Question: Which one of the following materials cannot be used to make lenses? A. Water B. Glass C. Plast...

Question

Which one of the following materials cannot be used to make lenses?
A. Water
B. Glass
C. Plastic
D. Clay

Answer 1

Solution

Hint: We use the refraction phenomenon to construct lenses. When light falls on one of the surfaces, it undergoes refraction and enters into the lens. After travelling through the lens, the light goes out of the lens with another refraction. Hence, lenses need to be made of a transparent material.

Complete step by step answer:
The lens is an essential instrument in optics. It is used in eyeglasses, contact lenses to correct the errors in our eyes.

We need to understand the working principle of the lens to answer this question.

Lenses are used to make images of objects by focusing or diverging the true path of light. The surfaces of the lens are curved, and it gives a focusing effect of the light. There can be two types of surfaces depending on the shape - Convex (bulging) or Concave (depressed).
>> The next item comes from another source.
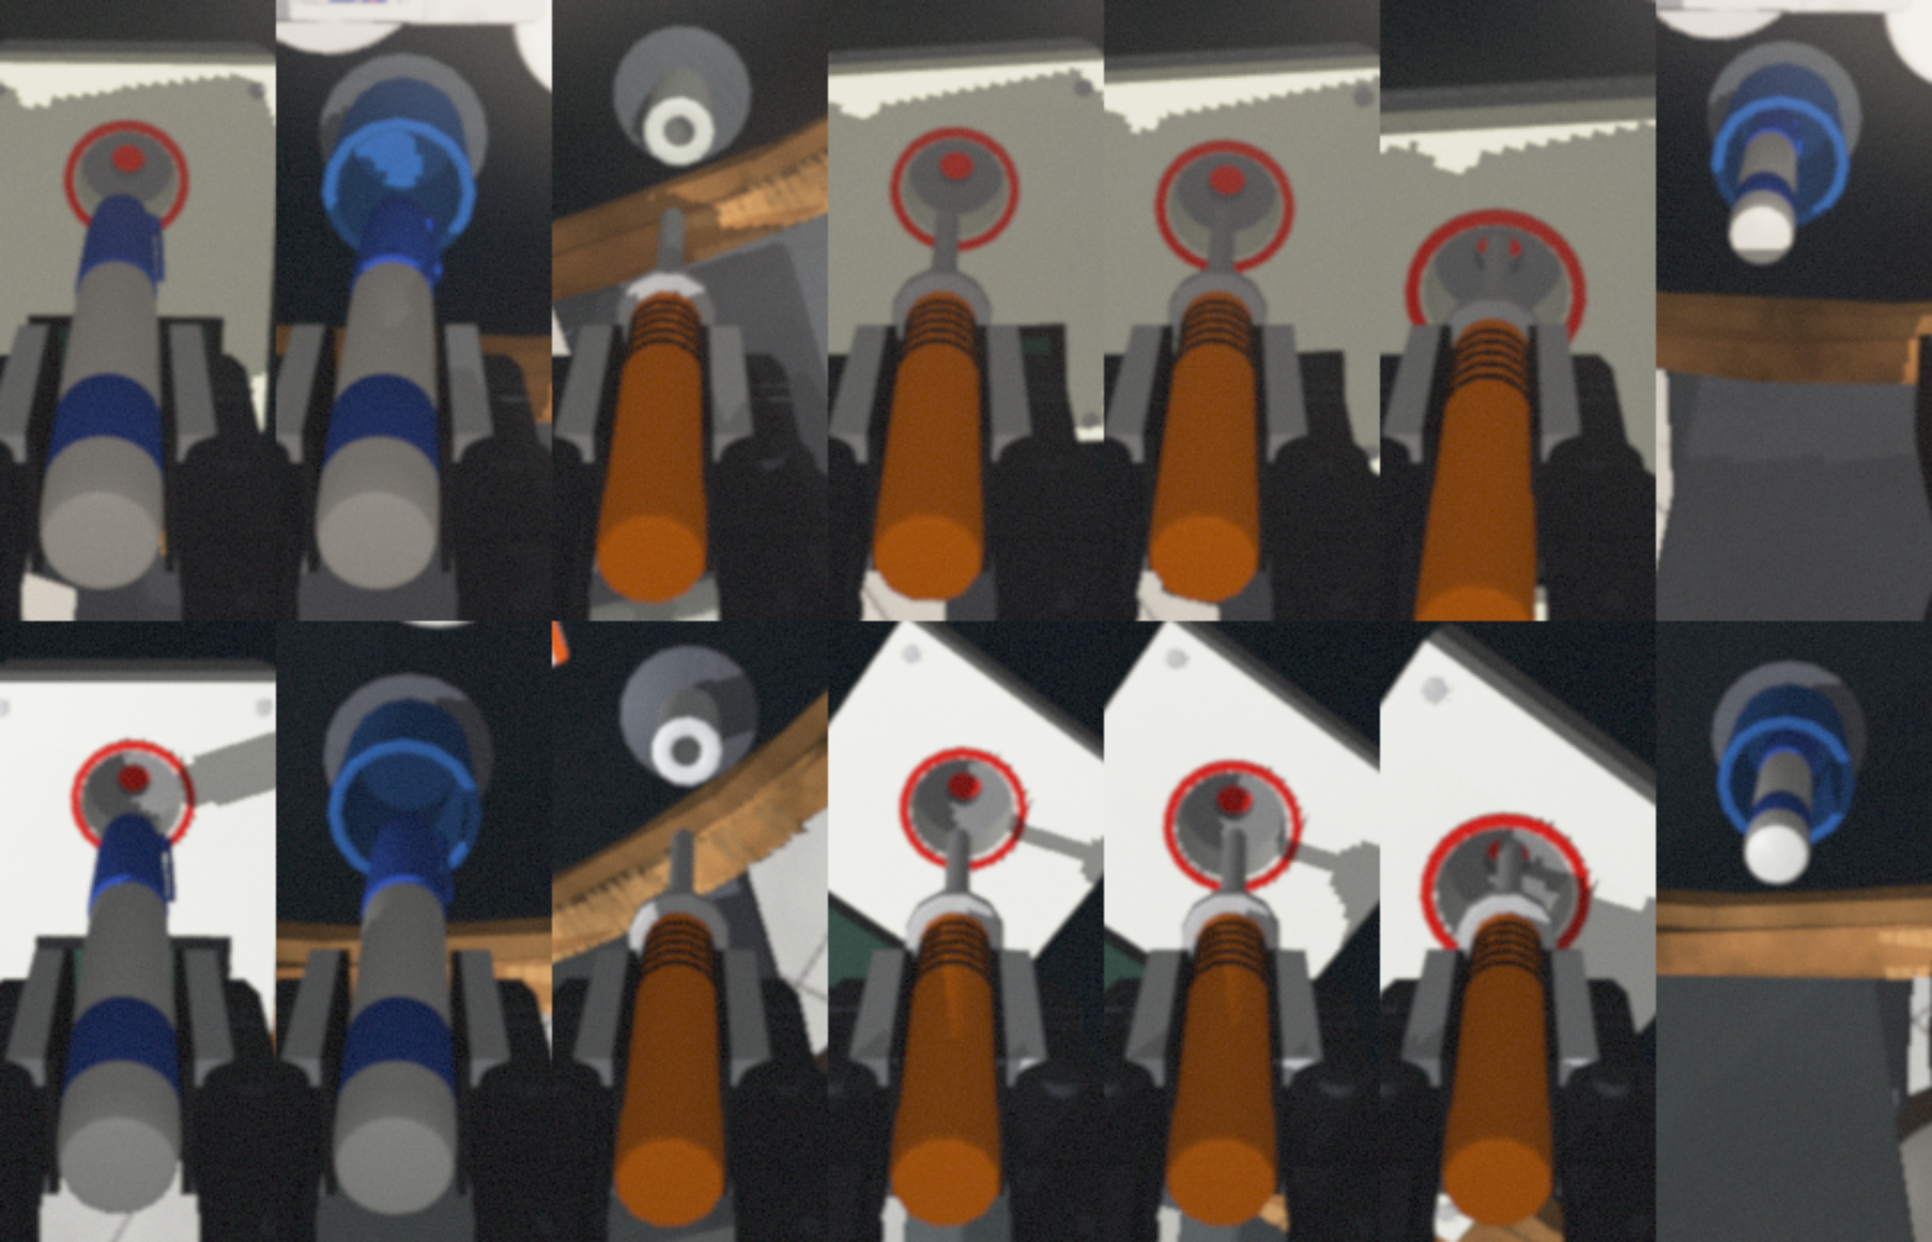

A convex lens will focus the light beams, and a concave lens will make the light beam diverge. Look at the following figure of the convex lens to understand the internal mechanism of the lens.

This figure shows the working principle of a convex lens. Both the surfaces need to be bulged out to be a convex lens. A light ray, parallel to the axis of the lens, falls on Surface 1 and undergoes refraction. This points the ray towards the axis. Now, it undergoes another refraction on surface 2. It further deviates the light from its original path.

The point at which the light meets the axis is called the focal point of the lens.

Now, it should be clear that the material should be transparent for the successful working of a lens.

Hence, an obstructive material cannot be used to make lenses.
Amongst the options, only Clay is not transparent.

The correct option is (D).

Note: There’s a famous formula which can be used to determine the focal length of the lens. We call it The Lens Maker’s Formula. It is given by,

$\dfrac{1}{f}=(n-1)(\dfrac{1}{{{R}_{1}}}-\dfrac{1}{{{R}_{2}}})$

Where,
$f$ is the focal length of the mirror
$n$ is the refractive index of the material
${{R}_{1}}$ is the radius of curvature of surface 1
${{R}_{2}}$ is the radius of curvature of surface 2.

Here, we are assuming that the width of the lens is negligible.